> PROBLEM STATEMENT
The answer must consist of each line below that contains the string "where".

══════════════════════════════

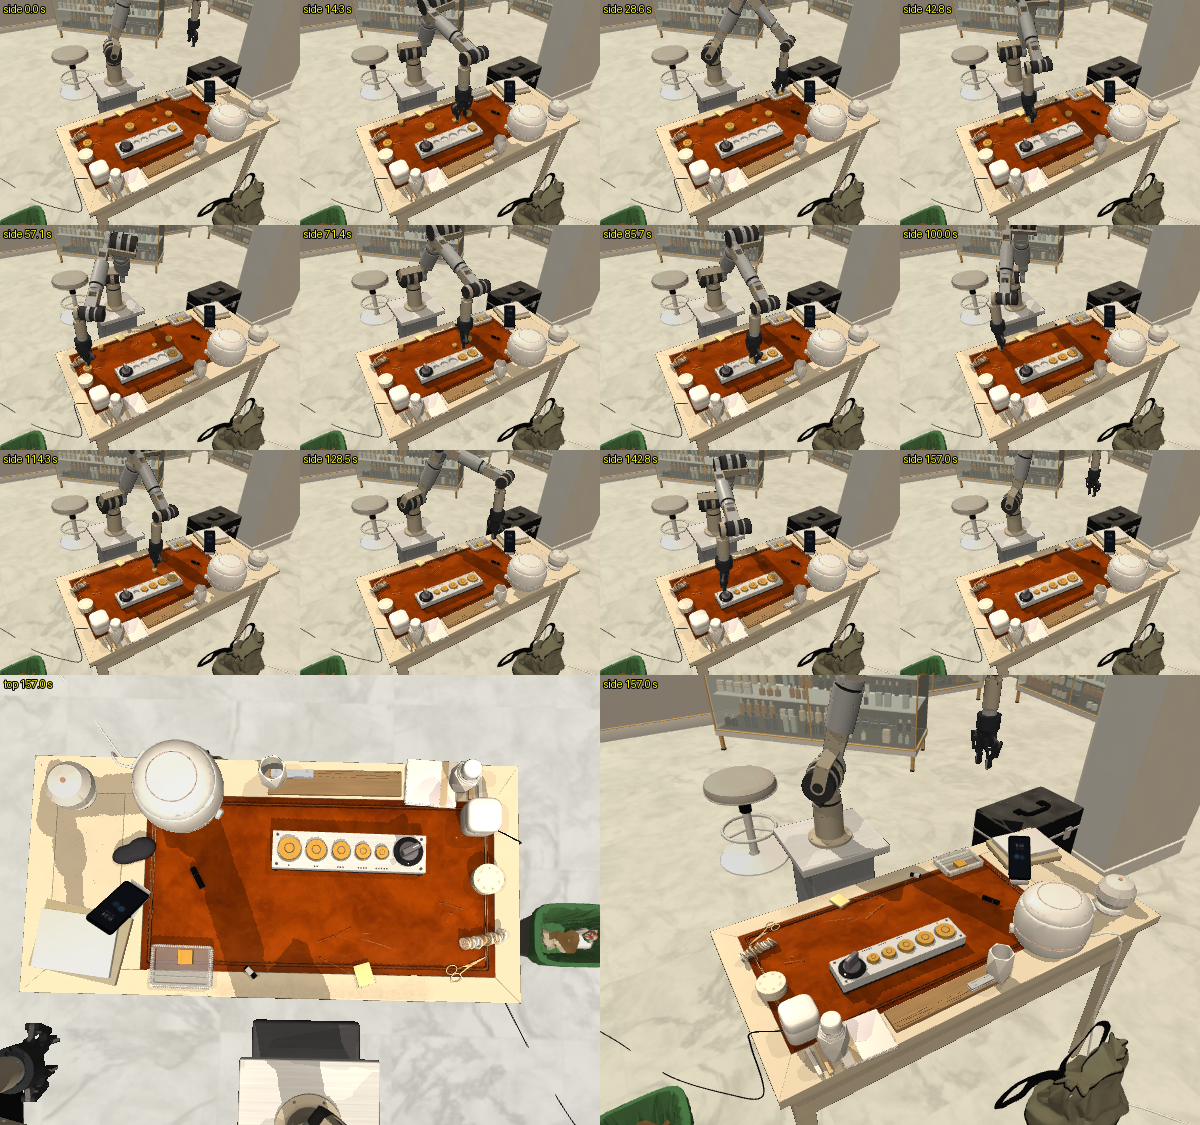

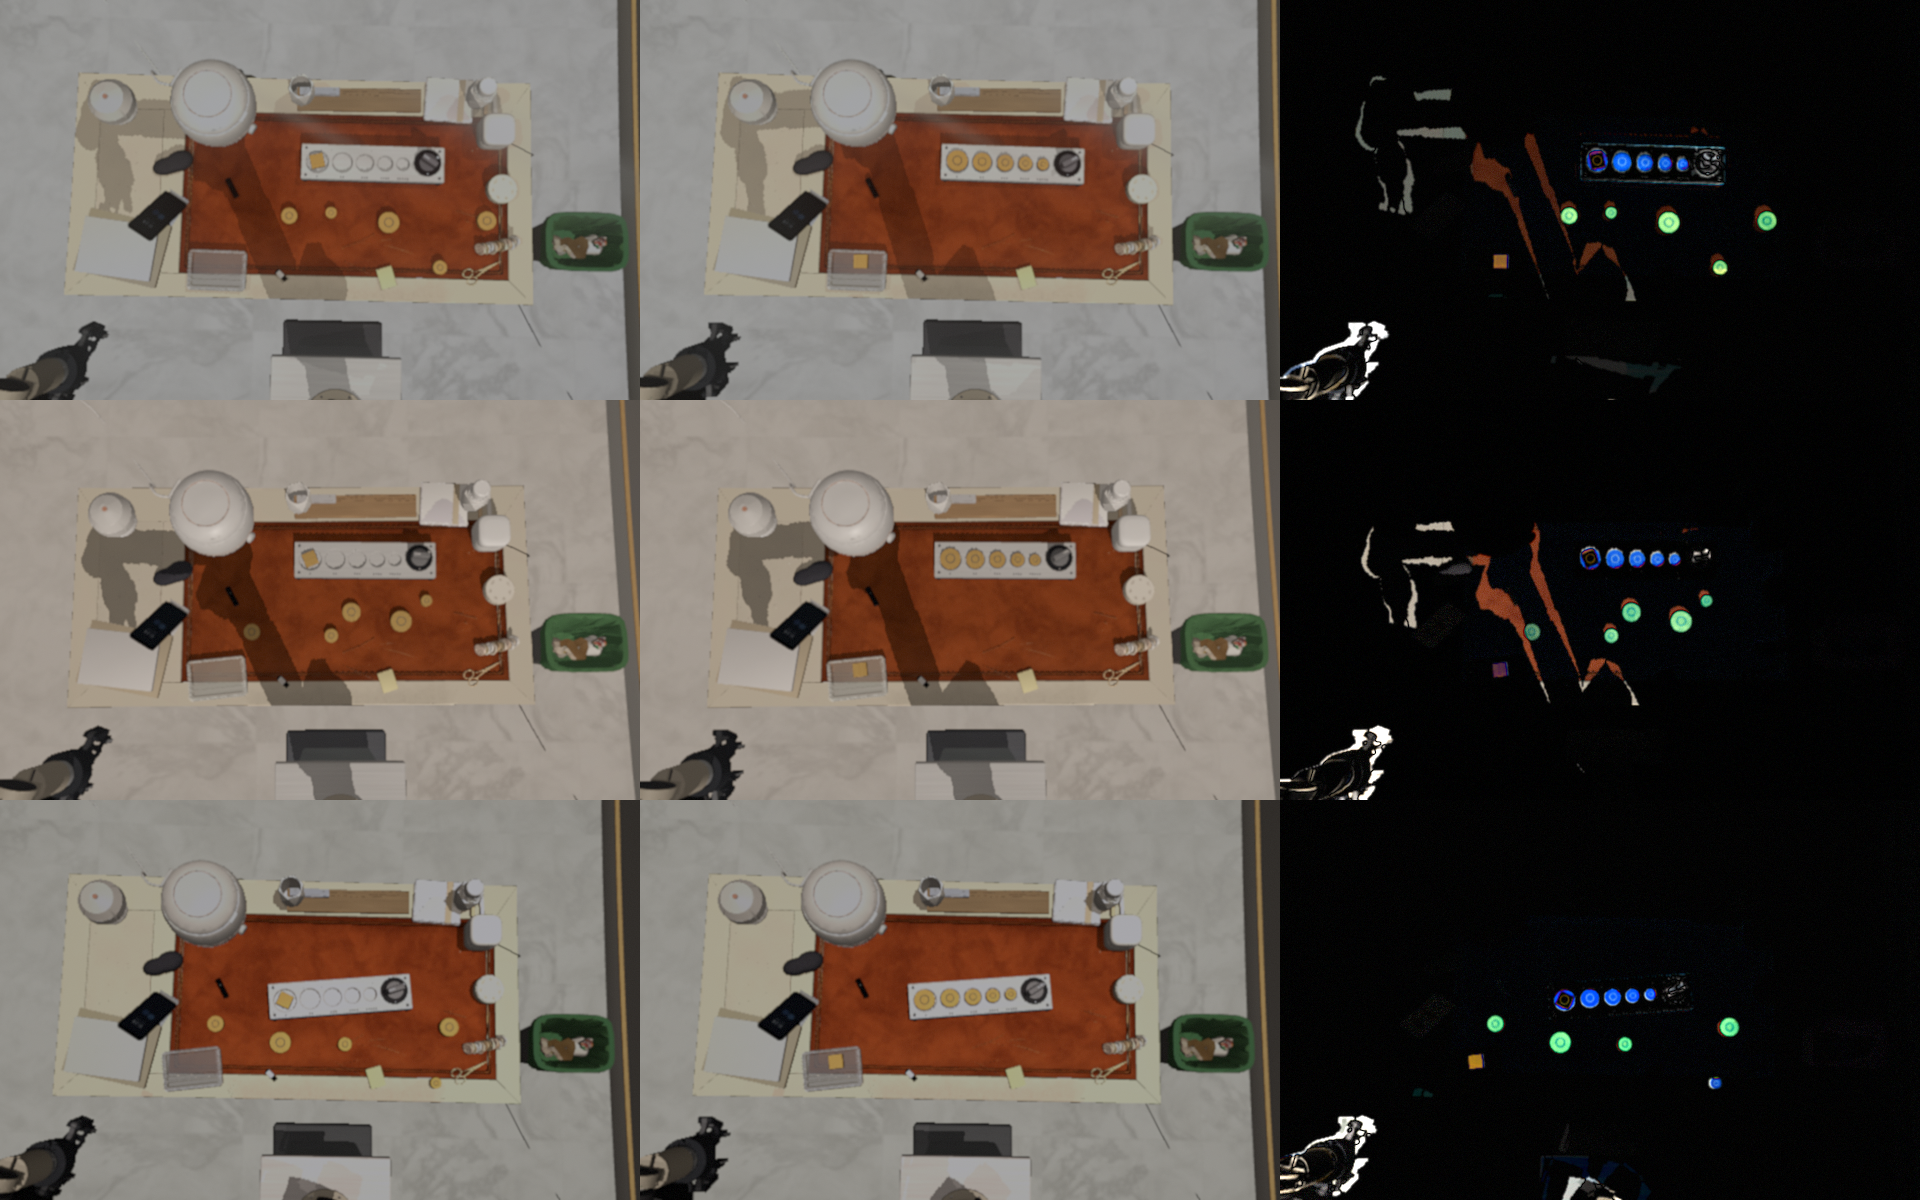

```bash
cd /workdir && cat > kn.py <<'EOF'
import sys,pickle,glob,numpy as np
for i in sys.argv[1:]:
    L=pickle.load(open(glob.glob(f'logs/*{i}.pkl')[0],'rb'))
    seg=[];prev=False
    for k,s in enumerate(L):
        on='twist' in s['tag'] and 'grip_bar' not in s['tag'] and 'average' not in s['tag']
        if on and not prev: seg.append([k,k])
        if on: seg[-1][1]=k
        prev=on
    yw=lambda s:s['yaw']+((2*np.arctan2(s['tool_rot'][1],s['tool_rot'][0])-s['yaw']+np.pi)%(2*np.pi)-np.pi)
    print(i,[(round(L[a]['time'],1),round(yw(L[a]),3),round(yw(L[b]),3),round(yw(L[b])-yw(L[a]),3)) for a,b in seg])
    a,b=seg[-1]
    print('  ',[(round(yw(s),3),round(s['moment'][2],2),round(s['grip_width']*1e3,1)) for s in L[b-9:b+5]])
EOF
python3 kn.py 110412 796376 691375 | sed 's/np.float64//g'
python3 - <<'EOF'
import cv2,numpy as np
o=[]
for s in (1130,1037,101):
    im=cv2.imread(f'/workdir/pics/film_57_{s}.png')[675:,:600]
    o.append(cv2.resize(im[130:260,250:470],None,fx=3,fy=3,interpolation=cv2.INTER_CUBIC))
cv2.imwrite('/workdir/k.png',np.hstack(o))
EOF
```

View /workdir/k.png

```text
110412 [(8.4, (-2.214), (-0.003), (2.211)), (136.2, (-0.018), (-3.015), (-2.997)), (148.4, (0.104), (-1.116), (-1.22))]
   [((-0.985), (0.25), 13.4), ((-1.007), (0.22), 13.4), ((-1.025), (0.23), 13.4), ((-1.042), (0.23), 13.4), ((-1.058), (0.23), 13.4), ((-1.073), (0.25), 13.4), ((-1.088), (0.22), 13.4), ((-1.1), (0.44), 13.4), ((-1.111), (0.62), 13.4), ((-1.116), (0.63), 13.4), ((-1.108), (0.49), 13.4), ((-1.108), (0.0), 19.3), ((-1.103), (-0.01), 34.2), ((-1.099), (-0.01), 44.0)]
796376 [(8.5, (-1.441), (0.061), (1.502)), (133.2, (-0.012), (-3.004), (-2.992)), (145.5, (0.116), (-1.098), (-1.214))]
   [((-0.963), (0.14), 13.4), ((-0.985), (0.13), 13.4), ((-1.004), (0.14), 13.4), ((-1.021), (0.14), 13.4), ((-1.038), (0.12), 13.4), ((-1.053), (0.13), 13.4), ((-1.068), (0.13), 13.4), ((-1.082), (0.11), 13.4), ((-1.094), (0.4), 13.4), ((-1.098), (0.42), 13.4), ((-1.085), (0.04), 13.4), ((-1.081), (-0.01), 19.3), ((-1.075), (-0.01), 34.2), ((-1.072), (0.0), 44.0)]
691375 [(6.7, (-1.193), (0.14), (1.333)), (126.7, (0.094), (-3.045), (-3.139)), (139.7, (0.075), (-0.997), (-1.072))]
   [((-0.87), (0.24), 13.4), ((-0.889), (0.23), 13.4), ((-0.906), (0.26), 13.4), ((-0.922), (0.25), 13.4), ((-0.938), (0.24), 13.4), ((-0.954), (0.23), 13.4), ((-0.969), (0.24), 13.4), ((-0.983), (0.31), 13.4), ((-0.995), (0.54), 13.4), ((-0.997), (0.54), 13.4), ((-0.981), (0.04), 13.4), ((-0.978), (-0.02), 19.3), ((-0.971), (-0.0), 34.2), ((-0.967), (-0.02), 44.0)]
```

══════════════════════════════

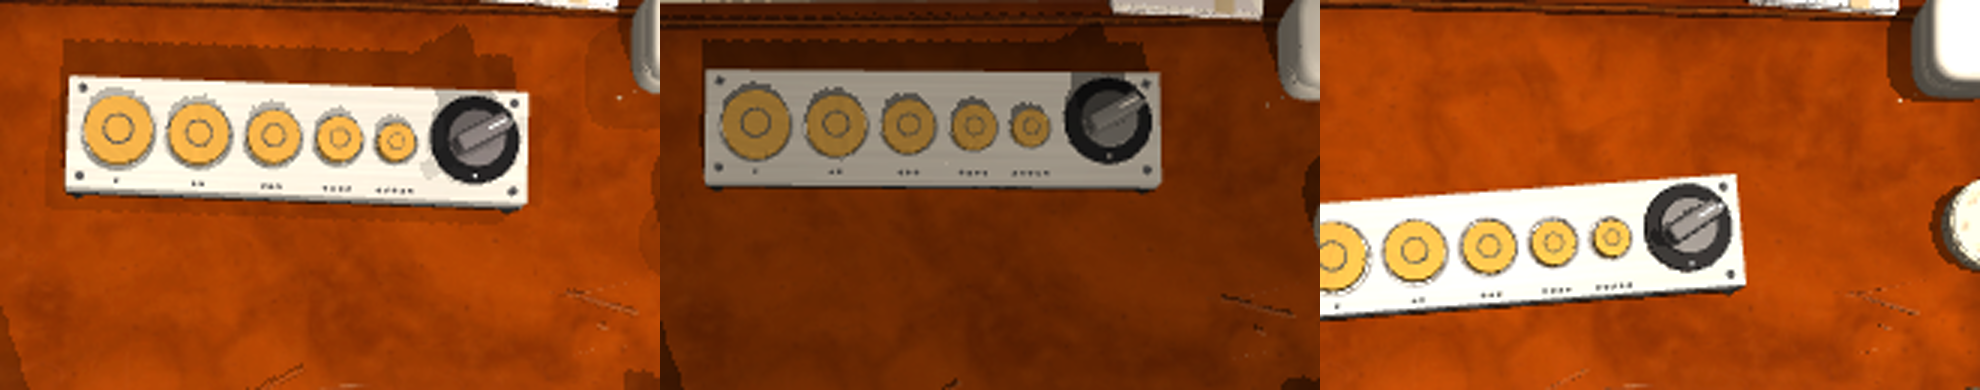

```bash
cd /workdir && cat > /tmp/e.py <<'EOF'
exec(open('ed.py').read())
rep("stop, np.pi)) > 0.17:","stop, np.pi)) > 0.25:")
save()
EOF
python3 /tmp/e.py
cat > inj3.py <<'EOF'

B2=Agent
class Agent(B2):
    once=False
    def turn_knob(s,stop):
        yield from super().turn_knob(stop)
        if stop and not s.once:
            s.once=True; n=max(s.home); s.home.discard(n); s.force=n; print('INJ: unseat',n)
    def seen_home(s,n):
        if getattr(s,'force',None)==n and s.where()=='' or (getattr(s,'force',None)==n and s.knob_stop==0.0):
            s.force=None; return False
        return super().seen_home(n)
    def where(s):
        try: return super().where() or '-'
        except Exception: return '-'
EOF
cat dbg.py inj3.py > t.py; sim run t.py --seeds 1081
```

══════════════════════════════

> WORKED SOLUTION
        if getattr(s,'force',None)==n and s.where()=='' or (getattr(s,'force',None)==n and s.knob_stop==0.0):
    def where(s):
        try: return super().where() or '-'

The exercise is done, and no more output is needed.